Roche to buy 89bio in $3.5bn deal

Roche to buy 89bio in .5bn deal

Roche has agreed to acquire 89bio for up to $3.5bn. The deal gives the Swiss drugmaker access to 89bio’s late-stage FGF21 therapy pegozafermin, positioning Roche to expand in liver disease and cardiometabolic treatments. The agreement includes cash and contingent value rights tied to future milestones.


Roche has agreed to acquire US biotechnology company 89bio in a transaction worth up to US$3.5 billion, strengthening its pipeline in liver disease and cardiometabolic therapies.

Under the definitive merger agreement announced on 18 September, Roche will pay US$14.50 per share in cash at closing, a premium of around 79 percent to 89bio’s last closing price. The deal also includes a contingent value right (CVR) of up to US$6.00 per share tied to future regulatory and commercial milestones, bringing the total potential consideration to approximately US$3.5 billion on a fully diluted basis.

The upfront payment values the transaction at about US$2.4 billion. The CVR milestones include the first commercial sale of pegozafermin in cirrhotic MASH patients by March 2030, and two escalating net sales targets — US$3 billion annually by the end of 2033, and US$4 billion annually by the end of 2035. If achieved, these payments would be distributed to shareholders in full.

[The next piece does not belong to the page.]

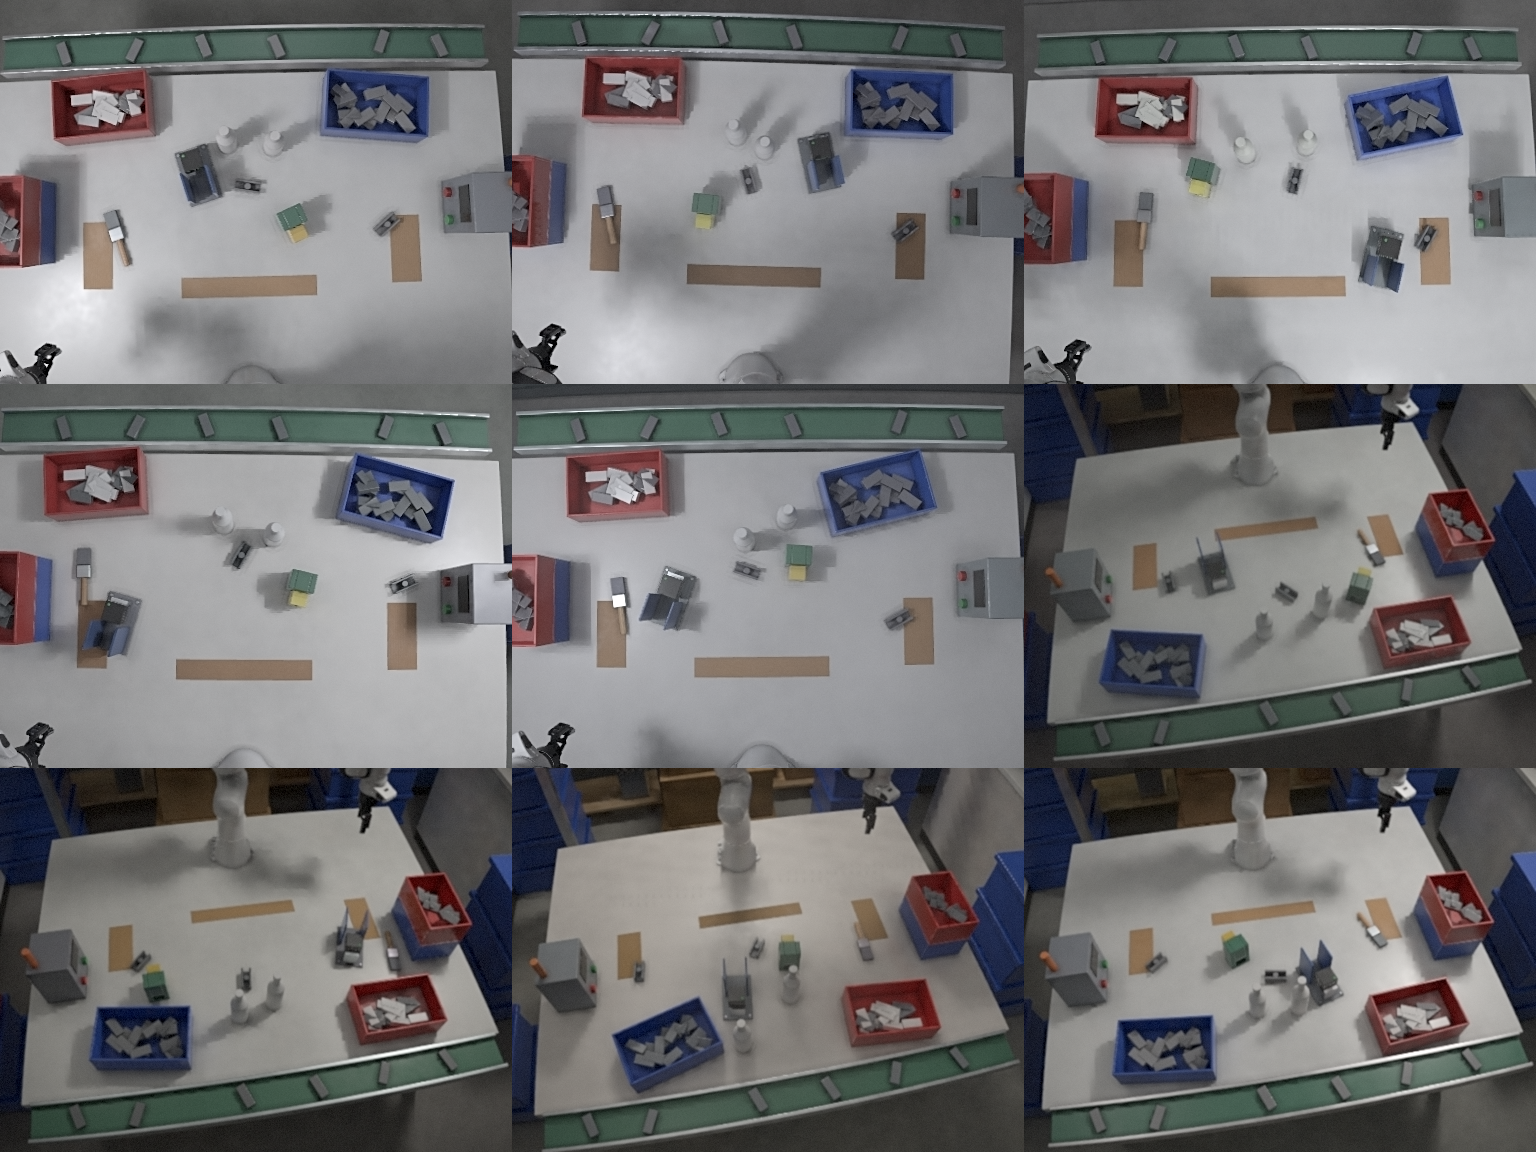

89bio’s lead asset is pegozafermin, a fibroblast growth factor 21 (FGF21) analog in Phase 3 trials for the treatment of metabolic dysfunction-associated steatohepatitis (MASH), including patients with advanced fibrosis and cirrhosis. The candidate is also being evaluated in severe hypertriglyceridemia. The compound is designed with glycoPEGylation technology to extend half-life and improve tolerability, offering a potential best-in-class profile.

Levi Garraway, Chief Medical Officer at Roche, said: “There is a high unmet medical need for patients with moderate to severe MASH, especially those with cirrhosis. Pegozafermin has the potential to be a transformative therapy and aligns well with our strategic focus in cardiometabolic diseases.”

The acquisition, expected to close in the fourth quarter of 2025, is subject to customary conditions, including the tender of a majority of 89bio shares and regulatory approvals. The CVRs are non-transferable, meaning shareholders will only benefit if the milestones are reached while holding the rights.

89bio, based in San Francisco, has positioned itself as a key player in metabolic and liver disease drug development. MASH, formerly known as NASH, affects millions of patients globally and is linked to rising rates of obesity and diabetes. Despite significant industry investment, few effective therapies have reached the market.

Roche’s move comes as major pharmaceutical companies step up acquisitions in the cardiometabolic space, seeking to diversify pipelines and tap into high-growth treatment areas. The competitive environment is tightening, with several late-stage drug candidates from other biotechs and large pharmaceutical groups in development.

For shareholders, the near-term value lies in the upfront cash premium, while the long-term upside depends on whether pegozafermin clears regulatory, clinical, and commercial hurdles to achieve the specified milestones.